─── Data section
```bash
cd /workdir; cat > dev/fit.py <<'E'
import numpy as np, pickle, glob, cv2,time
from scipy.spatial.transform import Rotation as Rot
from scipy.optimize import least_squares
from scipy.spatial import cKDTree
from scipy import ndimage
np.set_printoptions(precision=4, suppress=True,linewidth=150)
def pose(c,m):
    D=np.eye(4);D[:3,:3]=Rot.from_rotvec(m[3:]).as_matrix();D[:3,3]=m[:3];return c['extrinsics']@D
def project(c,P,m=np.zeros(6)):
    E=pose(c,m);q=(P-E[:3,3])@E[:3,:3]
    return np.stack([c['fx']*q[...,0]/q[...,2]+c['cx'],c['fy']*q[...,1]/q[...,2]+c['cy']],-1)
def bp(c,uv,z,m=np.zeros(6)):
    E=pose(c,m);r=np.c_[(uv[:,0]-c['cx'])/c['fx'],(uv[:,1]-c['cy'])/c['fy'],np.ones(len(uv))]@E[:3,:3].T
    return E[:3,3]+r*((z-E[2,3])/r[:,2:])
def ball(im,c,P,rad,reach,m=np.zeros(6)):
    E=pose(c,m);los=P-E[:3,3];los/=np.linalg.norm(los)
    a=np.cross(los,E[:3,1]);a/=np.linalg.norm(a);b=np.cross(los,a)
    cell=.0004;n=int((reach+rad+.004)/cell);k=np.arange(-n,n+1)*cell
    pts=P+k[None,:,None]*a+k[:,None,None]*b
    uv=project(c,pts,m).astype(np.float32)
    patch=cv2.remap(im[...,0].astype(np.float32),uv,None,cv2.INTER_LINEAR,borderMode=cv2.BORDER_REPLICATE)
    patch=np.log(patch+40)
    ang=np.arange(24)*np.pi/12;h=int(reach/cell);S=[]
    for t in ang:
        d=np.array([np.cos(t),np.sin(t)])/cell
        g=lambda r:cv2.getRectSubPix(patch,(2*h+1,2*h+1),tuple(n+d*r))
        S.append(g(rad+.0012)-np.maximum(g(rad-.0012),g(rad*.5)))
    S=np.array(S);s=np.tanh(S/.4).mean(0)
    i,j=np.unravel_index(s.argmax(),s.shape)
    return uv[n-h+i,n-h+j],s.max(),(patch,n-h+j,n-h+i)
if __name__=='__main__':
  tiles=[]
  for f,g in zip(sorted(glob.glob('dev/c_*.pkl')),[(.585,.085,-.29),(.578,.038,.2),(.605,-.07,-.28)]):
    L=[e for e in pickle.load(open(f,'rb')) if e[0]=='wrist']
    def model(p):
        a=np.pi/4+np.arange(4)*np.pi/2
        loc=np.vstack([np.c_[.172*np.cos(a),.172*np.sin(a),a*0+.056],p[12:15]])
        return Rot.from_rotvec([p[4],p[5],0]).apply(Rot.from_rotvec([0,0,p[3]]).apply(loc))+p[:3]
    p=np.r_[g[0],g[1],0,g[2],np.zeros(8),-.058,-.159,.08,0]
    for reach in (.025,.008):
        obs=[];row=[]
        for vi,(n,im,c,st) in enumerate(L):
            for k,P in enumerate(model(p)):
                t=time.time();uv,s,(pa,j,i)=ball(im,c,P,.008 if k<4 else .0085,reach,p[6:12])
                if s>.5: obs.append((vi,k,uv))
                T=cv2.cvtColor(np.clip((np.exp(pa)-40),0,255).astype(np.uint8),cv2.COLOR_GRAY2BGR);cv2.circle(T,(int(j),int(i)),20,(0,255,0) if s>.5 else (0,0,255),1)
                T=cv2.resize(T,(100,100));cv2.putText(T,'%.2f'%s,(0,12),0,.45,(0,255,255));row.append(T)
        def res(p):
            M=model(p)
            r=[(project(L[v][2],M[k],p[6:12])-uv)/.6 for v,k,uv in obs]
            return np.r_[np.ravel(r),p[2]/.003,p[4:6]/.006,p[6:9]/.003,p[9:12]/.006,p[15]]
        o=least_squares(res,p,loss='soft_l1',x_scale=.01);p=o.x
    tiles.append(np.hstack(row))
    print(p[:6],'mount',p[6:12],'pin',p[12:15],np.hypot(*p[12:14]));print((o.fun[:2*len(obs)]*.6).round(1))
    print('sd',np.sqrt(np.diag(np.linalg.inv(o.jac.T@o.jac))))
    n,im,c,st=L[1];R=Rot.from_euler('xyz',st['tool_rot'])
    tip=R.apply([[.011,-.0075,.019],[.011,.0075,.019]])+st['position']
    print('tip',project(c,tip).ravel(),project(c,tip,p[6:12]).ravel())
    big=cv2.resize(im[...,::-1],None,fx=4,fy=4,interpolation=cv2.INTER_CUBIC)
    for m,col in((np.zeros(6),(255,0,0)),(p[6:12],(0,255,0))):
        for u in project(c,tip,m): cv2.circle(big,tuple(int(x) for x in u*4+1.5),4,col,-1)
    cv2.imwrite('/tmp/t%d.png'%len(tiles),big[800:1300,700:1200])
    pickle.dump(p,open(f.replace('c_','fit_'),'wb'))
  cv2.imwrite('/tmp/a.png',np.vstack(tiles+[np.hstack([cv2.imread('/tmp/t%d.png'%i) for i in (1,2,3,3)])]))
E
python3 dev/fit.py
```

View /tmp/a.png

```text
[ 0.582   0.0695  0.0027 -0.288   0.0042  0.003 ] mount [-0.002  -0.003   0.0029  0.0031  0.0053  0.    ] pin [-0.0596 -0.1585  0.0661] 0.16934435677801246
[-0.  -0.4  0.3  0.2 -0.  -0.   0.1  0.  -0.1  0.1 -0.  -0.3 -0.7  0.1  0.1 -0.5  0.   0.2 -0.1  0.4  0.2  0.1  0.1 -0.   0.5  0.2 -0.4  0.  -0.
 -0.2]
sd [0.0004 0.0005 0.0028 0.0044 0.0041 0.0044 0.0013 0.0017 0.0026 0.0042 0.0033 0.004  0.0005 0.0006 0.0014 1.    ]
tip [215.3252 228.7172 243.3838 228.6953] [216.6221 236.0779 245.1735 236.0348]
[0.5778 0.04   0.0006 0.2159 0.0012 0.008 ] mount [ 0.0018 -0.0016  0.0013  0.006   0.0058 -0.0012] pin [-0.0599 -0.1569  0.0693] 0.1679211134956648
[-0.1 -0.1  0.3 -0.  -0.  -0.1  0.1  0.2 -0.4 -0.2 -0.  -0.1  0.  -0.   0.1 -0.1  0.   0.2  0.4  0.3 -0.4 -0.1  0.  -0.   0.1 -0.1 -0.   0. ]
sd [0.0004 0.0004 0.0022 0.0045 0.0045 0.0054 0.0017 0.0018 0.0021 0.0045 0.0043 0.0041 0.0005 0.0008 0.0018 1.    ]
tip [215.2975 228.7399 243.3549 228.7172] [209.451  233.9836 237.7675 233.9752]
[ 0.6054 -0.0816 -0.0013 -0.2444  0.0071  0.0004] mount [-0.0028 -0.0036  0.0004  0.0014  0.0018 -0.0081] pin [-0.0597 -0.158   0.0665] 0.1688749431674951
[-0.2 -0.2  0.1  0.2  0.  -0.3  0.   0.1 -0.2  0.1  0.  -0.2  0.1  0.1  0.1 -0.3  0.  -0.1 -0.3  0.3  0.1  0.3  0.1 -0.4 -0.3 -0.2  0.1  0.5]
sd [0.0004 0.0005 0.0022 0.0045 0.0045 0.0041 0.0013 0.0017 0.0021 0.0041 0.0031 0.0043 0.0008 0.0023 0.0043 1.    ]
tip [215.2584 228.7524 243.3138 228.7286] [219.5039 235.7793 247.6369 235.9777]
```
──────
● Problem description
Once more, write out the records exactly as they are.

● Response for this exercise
```bash
cd /workdir; cat > dev/fit.py <<'E'
import numpy as np, pickle, glob, cv2,time
from scipy.spatial.transform import Rotation as Rot
from scipy.optimize import least_squares
from scipy.spatial import cKDTree
from scipy import ndimage
np.set_printoptions(precision=4, suppress=True,linewidth=150)
def pose(c,m):
    D=np.eye(4);D[:3,:3]=Rot.from_rotvec(m[3:]).as_matrix();D[:3,3]=m[:3];return c['extrinsics']@D
def project(c,P,m=np.zeros(6)):
    E=pose(c,m);q=(P-E[:3,3])@E[:3,:3]
    return np.stack([c['fx']*q[...,0]/q[...,2]+c['cx'],c['fy']*q[...,1]/q[...,2]+c['cy']],-1)
def bp(c,uv,z,m=np.zeros(6)):
    E=pose(c,m);r=np.c_[(uv[:,0]-c['cx'])/c['fx'],(uv[:,1]-c['cy'])/c['fy'],np.ones(len(uv))]@E[:3,:3].T
    return E[:3,3]+r*((z-E[2,3])/r[:,2:])
def ball(im,c,P,rad,reach,m=np.zeros(6)):
    E=pose(c,m);los=P-E[:3,3];los/=np.linalg.norm(los)
    a=np.cross(los,E[:3,1]);a/=np.linalg.norm(a);b=np.cross(los,a)
    cell=.0004;n=int((reach+rad+.004)/cell);k=np.arange(-n,n+1)*cell
    pts=P+k[None,:,None]*a+k[:,None,None]*b
    uv=project(c,pts,m).astype(np.float32)
    patch=cv2.remap(im[...,0].astype(np.float32),uv,None,cv2.INTER_LINEAR,borderMode=cv2.BORDER_REPLICATE)
    patch=np.log(patch+40)
    ang=np.arange(24)*np.pi/12;h=int(reach/cell);S=[]
    for t in ang:
        d=np.array([np.cos(t),np.sin(t)])/cell
        g=lambda r:cv2.getRectSubPix(patch,(2*h+1,2*h+1),tuple(n+d*r))
        S.append(g(rad+.0012)-np.maximum(g(rad-.0012),g(rad*.5)))
    S=np.array(S);s=np.tanh(S/.4).mean(0)
    i,j=np.unravel_index(s.argmax(),s.shape)
    return uv[n-h+i,n-h+j],s.max(),(patch,n-h+j,n-h+i)
if __name__=='__main__':
  tiles=[]
  for f,g in zip(sorted(glob.glob('dev/c_*.pkl')),[(.585,.085,-.29),(.578,.038,.2),(.605,-.07,-.28)]):
    L=[e for e in pickle.load(open(f,'rb')) if e[0]=='wrist']
    def model(p):
        a=np.pi/4+np.arange(4)*np.pi/2
        loc=np.vstack([np.c_[.172*np.cos(a),.172*np.sin(a),a*0+.056],p[12:15]])
        return Rot.from_rotvec([p[4],p[5],0]).apply(Rot.from_rotvec([0,0,p[3]]).apply(loc))+p[:3]
    p=np.r_[g[0],g[1],0,g[2],np.zeros(8),-.058,-.159,.08,0]
    for reach in (.025,.008):
        obs=[];row=[]
        for vi,(n,im,c,st) in enumerate(L):
            for k,P in enumerate(model(p)):
                t=time.time();uv,s,(pa,j,i)=ball(im,c,P,.008 if k<4 else .0085,reach,p[6:12])
                if s>.5: obs.append((vi,k,uv))
                T=cv2.cvtColor(np.clip((np.exp(pa)-40),0,255).astype(np.uint8),cv2.COLOR_GRAY2BGR);cv2.circle(T,(int(j),int(i)),20,(0,255,0) if s>.5 else (0,0,255),1)
                T=cv2.resize(T,(100,100));cv2.putText(T,'%.2f'%s,(0,12),0,.45,(0,255,255));row.append(T)
        def res(p):
            M=model(p)
            r=[(project(L[v][2],M[k],p[6:12])-uv)/.6 for v,k,uv in obs]
            return np.r_[np.ravel(r),p[2]/.003,p[4:6]/.006,p[6:9]/.003,p[9:12]/.006,p[15]]
        o=least_squares(res,p,loss='soft_l1',x_scale=.01);p=o.x
    tiles.append(np.hstack(row))
    print(p[:6],'mount',p[6:12],'pin',p[12:15],np.hypot(*p[12:14]));print((o.fun[:2*len(obs)]*.6).round(1))
    print('sd',np.sqrt(np.diag(np.linalg.inv(o.jac.T@o.jac))))
    n,im,c,st=L[1];R=Rot.from_euler('xyz',st['tool_rot'])
    tip=R.apply([[.011,-.0075,.019],[.011,.0075,.019]])+st['position']
    print('tip',project(c,tip).ravel(),project(c,tip,p[6:12]).ravel())
    big=cv2.resize(im[...,::-1],None,fx=4,fy=4,interpolation=cv2.INTER_CUBIC)
    for m,col in((np.zeros(6),(255,0,0)),(p[6:12],(0,255,0))):
        for u in project(c,tip,m): cv2.circle(big,tuple(int(x) for x in u*4+1.5),4,col,-1)
    cv2.imwrite('/tmp/t%d.png'%len(tiles),big[800:1300,700:1200])
    pickle.dump(p,open(f.replace('c_','fit_'),'wb'))
  cv2.imwrite('/tmp/a.png',np.vstack(tiles+[np.hstack([cv2.imread('/tmp/t%d.png'%i) for i in (1,2,3,3)])]))
E
python3 dev/fit.py
```

View /tmp/a.png

```text
[ 0.582   0.0695  0.0027 -0.288   0.0042  0.003 ] mount [-0.002  -0.003   0.0029  0.0031  0.0053  0.    ] pin [-0.0596 -0.1585  0.0661] 0.16934435677801246
[-0.  -0.4  0.3  0.2 -0.  -0.   0.1  0.  -0.1  0.1 -0.  -0.3 -0.7  0.1  0.1 -0.5  0.   0.2 -0.1  0.4  0.2  0.1  0.1 -0.   0.5  0.2 -0.4  0.  -0.
 -0.2]
sd [0.0004 0.0005 0.0028 0.0044 0.0041 0.0044 0.0013 0.0017 0.0026 0.0042 0.0033 0.004  0.0005 0.0006 0.0014 1.    ]
tip [215.3252 228.7172 243.3838 228.6953] [216.6221 236.0779 245.1735 236.0348]
[0.5778 0.04   0.0006 0.2159 0.0012 0.008 ] mount [ 0.0018 -0.0016  0.0013  0.006   0.0058 -0.0012] pin [-0.0599 -0.1569  0.0693] 0.1679211134956648
[-0.1 -0.1  0.3 -0.  -0.  -0.1  0.1  0.2 -0.4 -0.2 -0.  -0.1  0.  -0.   0.1 -0.1  0.   0.2  0.4  0.3 -0.4 -0.1  0.  -0.   0.1 -0.1 -0.   0. ]
sd [0.0004 0.0004 0.0022 0.0045 0.0045 0.0054 0.0017 0.0018 0.0021 0.0045 0.0043 0.0041 0.0005 0.0008 0.0018 1.    ]
tip [215.2975 228.7399 243.3549 228.7172] [209.451  233.9836 237.7675 233.9752]
[ 0.6054 -0.0816 -0.0013 -0.2444  0.0071  0.0004] mount [-0.0028 -0.0036  0.0004  0.0014  0.0018 -0.0081] pin [-0.0597 -0.158   0.0665] 0.1688749431674951
[-0.2 -0.2  0.1  0.2  0.  -0.3  0.   0.1 -0.2  0.1  0.  -0.2  0.1  0.1  0.1 -0.3  0.  -0.1 -0.3  0.3  0.1  0.3  0.1 -0.4 -0.3 -0.2  0.1  0.5]
sd [0.0004 0.0005 0.0022 0.0045 0.0045 0.0041 0.0013 0.0017 0.0021 0.0041 0.0031 0.0043 0.0008 0.0023 0.0043 1.    ]
tip [215.2584 228.7524 243.3138 228.7286] [219.5039 235.7793 247.6369 235.9777]
```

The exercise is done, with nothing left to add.